A Igreja Católica soube ligar esta festa do fogo à
do nascimento de Cristo e à meia-noite.
A valentia dos moços das sortes media-se pela coragem e
pelo vulto do madeiro! Estes rapazes ficariam unidos pela vida fora:
“Um rapaz do meu tempo! Foi às sortes comigo. Fomos
cortar o madeiro!”
Em Belmonte, ainda há memória de ser feito junto
da Igreja Medieval de São Tiago. Quando a Paróquia,
em 1949 passou para a Igreja Nova, o madeiro fez-se aí.
Sou do tempo em que, já não eram com harmónios
que se acompanhava o “Ó meu Menino Jesus...”
Eram alguns instrumentos da banda que faziam uma arruada para manter
tudo desperto para a Missa do Galo.
E à volta do madeiro era a maior concentração.
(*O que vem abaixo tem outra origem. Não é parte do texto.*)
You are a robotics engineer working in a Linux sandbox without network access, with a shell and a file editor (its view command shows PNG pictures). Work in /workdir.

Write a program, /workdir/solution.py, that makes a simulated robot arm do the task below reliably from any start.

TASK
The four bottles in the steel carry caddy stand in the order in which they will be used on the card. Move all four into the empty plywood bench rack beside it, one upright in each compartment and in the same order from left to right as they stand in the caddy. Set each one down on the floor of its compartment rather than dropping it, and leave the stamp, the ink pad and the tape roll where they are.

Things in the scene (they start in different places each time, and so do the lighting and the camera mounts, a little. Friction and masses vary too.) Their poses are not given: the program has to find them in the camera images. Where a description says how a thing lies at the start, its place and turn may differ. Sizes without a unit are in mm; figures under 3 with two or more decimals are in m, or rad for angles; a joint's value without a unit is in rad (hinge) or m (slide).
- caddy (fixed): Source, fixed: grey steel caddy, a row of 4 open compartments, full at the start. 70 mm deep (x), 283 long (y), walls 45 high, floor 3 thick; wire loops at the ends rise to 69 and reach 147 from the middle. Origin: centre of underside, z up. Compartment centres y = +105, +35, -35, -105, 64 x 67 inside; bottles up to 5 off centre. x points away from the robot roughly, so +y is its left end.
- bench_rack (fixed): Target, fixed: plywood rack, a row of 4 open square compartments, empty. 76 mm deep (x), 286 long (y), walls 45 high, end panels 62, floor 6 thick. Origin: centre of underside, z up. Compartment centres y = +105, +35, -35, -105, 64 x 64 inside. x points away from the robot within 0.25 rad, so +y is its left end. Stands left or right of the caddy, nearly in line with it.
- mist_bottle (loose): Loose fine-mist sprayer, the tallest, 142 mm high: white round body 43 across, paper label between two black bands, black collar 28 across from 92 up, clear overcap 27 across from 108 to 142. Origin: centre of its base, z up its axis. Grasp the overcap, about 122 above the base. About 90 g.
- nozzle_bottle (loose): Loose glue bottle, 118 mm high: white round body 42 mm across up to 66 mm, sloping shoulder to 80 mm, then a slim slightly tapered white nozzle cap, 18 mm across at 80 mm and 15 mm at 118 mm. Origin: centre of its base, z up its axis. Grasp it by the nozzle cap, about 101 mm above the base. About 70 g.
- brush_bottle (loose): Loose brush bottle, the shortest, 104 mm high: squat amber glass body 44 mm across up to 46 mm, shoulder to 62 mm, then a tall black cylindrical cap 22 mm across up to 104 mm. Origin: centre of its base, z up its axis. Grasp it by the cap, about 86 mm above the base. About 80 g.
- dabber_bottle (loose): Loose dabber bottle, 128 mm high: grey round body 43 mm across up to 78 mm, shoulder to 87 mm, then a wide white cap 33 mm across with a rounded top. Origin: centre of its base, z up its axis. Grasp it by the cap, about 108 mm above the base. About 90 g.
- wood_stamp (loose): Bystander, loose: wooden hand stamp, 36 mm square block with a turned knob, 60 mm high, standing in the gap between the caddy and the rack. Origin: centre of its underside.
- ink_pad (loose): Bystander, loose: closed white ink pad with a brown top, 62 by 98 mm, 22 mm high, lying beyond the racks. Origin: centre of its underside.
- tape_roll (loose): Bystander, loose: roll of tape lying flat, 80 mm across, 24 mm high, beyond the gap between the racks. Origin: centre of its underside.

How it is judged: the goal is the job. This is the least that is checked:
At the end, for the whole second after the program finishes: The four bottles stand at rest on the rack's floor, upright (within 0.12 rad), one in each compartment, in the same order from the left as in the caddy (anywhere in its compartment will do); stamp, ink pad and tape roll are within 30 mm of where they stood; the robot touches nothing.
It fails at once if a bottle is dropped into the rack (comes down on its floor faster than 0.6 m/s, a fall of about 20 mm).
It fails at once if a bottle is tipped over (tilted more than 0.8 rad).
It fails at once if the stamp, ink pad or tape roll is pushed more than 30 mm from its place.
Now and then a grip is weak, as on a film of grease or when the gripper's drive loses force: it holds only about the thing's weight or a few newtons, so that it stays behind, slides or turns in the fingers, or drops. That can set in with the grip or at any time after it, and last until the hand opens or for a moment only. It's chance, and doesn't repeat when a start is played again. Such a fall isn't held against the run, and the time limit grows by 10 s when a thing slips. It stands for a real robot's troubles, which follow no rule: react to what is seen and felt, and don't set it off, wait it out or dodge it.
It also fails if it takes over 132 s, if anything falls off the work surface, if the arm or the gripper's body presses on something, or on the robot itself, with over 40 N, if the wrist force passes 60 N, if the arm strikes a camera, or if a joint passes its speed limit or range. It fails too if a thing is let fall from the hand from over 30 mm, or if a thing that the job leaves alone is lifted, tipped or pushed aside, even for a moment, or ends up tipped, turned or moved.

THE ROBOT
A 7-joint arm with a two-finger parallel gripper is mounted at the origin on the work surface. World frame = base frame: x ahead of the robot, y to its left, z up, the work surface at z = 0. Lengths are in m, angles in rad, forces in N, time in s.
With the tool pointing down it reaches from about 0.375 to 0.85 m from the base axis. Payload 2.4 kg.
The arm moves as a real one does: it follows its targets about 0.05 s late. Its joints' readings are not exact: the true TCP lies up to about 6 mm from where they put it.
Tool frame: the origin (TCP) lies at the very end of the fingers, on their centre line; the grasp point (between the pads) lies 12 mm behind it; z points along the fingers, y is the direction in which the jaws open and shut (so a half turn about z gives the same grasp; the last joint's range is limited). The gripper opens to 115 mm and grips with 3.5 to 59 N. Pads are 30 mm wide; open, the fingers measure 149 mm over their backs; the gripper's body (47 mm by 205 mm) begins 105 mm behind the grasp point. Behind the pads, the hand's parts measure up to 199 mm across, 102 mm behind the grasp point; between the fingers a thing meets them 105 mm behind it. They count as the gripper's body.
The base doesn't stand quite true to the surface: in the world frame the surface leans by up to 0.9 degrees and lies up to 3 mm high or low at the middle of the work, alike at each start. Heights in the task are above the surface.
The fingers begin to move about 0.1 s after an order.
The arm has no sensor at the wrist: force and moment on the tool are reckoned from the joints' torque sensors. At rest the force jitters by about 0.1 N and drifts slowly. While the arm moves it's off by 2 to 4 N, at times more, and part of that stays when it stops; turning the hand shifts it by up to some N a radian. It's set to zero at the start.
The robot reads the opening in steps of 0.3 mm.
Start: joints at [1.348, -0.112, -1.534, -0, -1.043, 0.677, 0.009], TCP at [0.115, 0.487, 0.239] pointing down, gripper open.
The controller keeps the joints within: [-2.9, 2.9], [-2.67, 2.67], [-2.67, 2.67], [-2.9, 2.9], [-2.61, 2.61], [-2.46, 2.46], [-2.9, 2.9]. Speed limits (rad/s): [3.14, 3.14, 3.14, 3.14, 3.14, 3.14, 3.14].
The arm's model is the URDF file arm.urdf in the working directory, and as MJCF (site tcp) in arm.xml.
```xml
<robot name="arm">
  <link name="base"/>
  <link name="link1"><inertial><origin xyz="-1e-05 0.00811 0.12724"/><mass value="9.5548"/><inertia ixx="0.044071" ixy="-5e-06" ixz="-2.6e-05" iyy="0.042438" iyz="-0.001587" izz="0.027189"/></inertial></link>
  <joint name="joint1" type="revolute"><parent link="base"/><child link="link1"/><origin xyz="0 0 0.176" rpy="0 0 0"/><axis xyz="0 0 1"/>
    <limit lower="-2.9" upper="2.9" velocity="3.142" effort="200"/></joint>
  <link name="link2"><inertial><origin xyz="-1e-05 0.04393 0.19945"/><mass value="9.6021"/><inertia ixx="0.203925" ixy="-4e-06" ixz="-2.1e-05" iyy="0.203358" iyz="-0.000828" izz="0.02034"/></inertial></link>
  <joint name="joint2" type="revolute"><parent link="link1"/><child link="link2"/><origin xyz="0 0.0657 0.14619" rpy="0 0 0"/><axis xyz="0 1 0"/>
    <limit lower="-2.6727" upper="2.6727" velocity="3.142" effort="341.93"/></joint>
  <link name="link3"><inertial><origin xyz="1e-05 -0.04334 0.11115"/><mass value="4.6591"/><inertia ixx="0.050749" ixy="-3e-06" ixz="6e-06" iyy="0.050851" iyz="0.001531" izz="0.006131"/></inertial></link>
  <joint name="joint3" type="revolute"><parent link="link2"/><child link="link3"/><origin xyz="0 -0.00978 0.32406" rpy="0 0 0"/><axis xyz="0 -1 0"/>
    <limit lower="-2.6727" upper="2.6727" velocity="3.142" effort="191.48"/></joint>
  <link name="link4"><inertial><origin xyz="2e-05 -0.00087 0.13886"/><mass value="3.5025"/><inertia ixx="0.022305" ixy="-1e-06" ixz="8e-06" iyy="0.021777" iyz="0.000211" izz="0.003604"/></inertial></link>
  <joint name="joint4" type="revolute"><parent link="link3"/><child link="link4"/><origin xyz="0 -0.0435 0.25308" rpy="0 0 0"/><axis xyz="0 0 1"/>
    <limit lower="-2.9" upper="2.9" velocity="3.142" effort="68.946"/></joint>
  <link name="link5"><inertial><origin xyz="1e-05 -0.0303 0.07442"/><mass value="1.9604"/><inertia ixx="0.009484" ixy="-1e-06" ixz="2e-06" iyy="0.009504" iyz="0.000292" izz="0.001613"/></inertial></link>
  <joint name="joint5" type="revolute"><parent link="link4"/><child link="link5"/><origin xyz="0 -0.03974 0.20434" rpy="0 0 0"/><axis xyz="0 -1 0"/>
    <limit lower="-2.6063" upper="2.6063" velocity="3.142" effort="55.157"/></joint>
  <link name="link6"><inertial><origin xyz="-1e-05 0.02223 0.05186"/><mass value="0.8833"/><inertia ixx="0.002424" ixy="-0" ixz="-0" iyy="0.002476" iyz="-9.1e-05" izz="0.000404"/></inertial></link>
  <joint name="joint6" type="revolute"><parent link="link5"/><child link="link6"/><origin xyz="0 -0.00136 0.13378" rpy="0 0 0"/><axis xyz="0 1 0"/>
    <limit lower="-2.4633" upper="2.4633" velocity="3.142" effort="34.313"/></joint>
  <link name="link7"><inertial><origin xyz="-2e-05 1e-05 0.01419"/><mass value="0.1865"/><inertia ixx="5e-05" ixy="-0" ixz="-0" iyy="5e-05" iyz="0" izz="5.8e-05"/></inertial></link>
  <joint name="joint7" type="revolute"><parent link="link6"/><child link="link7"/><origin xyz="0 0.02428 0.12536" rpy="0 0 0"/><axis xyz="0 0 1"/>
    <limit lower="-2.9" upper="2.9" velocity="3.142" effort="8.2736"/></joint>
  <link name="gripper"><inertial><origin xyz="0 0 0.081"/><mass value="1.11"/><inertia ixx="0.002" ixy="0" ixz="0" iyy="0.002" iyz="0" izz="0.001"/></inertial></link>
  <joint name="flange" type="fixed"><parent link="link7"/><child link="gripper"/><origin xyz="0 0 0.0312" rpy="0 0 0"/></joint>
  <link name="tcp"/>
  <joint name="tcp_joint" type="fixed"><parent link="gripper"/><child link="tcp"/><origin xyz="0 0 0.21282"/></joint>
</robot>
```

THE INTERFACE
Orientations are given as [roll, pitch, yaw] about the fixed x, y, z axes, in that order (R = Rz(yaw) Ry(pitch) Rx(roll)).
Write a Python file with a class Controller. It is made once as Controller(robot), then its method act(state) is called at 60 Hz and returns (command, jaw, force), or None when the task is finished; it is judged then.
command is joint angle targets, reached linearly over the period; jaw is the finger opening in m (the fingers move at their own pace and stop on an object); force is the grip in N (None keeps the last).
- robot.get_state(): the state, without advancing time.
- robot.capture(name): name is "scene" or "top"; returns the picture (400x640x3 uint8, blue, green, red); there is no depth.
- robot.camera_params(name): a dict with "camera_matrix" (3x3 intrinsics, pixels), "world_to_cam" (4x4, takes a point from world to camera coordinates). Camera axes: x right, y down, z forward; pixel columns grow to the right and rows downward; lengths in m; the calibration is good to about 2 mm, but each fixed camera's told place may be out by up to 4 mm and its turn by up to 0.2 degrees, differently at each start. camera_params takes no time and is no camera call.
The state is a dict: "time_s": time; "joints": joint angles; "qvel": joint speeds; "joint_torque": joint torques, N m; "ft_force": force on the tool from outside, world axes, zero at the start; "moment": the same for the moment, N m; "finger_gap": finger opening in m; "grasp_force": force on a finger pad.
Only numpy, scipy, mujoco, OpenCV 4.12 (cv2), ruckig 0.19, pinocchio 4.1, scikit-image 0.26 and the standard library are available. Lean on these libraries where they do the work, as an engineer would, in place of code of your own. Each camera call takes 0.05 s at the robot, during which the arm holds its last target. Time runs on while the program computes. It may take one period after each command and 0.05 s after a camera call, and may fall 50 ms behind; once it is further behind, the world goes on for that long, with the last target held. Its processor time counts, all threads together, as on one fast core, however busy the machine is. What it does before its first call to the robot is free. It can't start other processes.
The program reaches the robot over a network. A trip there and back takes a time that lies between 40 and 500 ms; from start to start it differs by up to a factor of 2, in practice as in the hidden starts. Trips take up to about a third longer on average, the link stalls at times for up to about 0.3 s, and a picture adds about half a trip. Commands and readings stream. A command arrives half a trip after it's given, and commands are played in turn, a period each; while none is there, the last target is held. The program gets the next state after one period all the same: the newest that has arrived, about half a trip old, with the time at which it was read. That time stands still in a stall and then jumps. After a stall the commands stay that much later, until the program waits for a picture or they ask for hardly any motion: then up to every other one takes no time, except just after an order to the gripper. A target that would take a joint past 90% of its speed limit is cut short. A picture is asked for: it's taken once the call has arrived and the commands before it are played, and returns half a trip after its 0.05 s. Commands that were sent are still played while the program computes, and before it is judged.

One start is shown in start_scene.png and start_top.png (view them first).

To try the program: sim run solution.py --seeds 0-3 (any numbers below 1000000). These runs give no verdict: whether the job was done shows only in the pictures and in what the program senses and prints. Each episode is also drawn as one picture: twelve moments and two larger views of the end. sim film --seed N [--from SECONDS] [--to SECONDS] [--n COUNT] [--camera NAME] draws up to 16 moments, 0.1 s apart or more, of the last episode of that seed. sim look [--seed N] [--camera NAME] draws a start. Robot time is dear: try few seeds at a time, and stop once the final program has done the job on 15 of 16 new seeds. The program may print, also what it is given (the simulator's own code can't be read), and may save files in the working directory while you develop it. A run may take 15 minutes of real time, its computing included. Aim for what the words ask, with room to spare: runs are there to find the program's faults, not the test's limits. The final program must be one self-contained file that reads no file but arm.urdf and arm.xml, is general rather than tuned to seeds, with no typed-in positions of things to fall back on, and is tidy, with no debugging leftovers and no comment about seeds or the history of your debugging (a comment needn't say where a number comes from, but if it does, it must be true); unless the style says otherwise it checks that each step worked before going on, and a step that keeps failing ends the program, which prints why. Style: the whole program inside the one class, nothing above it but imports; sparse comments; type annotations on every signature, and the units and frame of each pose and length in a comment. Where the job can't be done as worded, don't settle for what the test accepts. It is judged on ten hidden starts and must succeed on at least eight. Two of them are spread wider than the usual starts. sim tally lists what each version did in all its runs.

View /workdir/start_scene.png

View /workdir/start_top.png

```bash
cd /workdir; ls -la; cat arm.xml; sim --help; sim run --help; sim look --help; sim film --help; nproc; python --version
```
Com falta de espaço junto à Igreja Paroquial, o madeiro
fez-se de novo junto à Igreja de São Tiago, entre
esta e o Castelo. E até o IPAAR teve de conceder que fosse
aqui.
Perto, no Colmeal da Torre, o madeiro também ainda é
roubado. Era junto da velha capela de São Bartolomeu, e agora
mais junto à Igreja Nova.
Em Maçainhas de Belmonte, o madeiro é no largo da
Igreja. Era cortado e roubado. Hoje as máquinas de remoção
de terra vão deixando aqui ou ali árvores arrancadas
e é de lá que a rapaziada vai carregar o madeiro para
tractores.
Em Caria, o madeiro, ultimamente foi mudado. Umas vezes era junto
à Igreja Paroquial, outras junto ao cruzeiro (por ser mais
central e não perturbar o culto), e nos últimos dois
anos tem sido feito no Largo da Junta de Freguesia.
Numa das anexas, Monte do Bispo, também se faz o madeiro.
É logo no largo junto à estrada que divide a povoação.
No Carvalhal Formoso, uma povoação que se foi afirmando
ultimamente em vários aspectos de crescimento de população
e económicos, fez-se o madeiro junto da antiga capela de
São José. Hoje tem uma igreja ampla e moderna e é
em frente desta, no Largo de Santo António, que se faz o
madeiro.
As razões do madeiro, desde rito pré-cristão
a união de esforços, a reunião de homens, a
honrar ou aquecer o Menino Jesus – tudo foi mudando. Hoje
não são só os rapazes que vão à
tropa. O madeiro é roubado ou quase sonhado....
Hoje permanece, pelo menos, como sinal de união e como capacidade
de as gentes de uma terra se reunirem.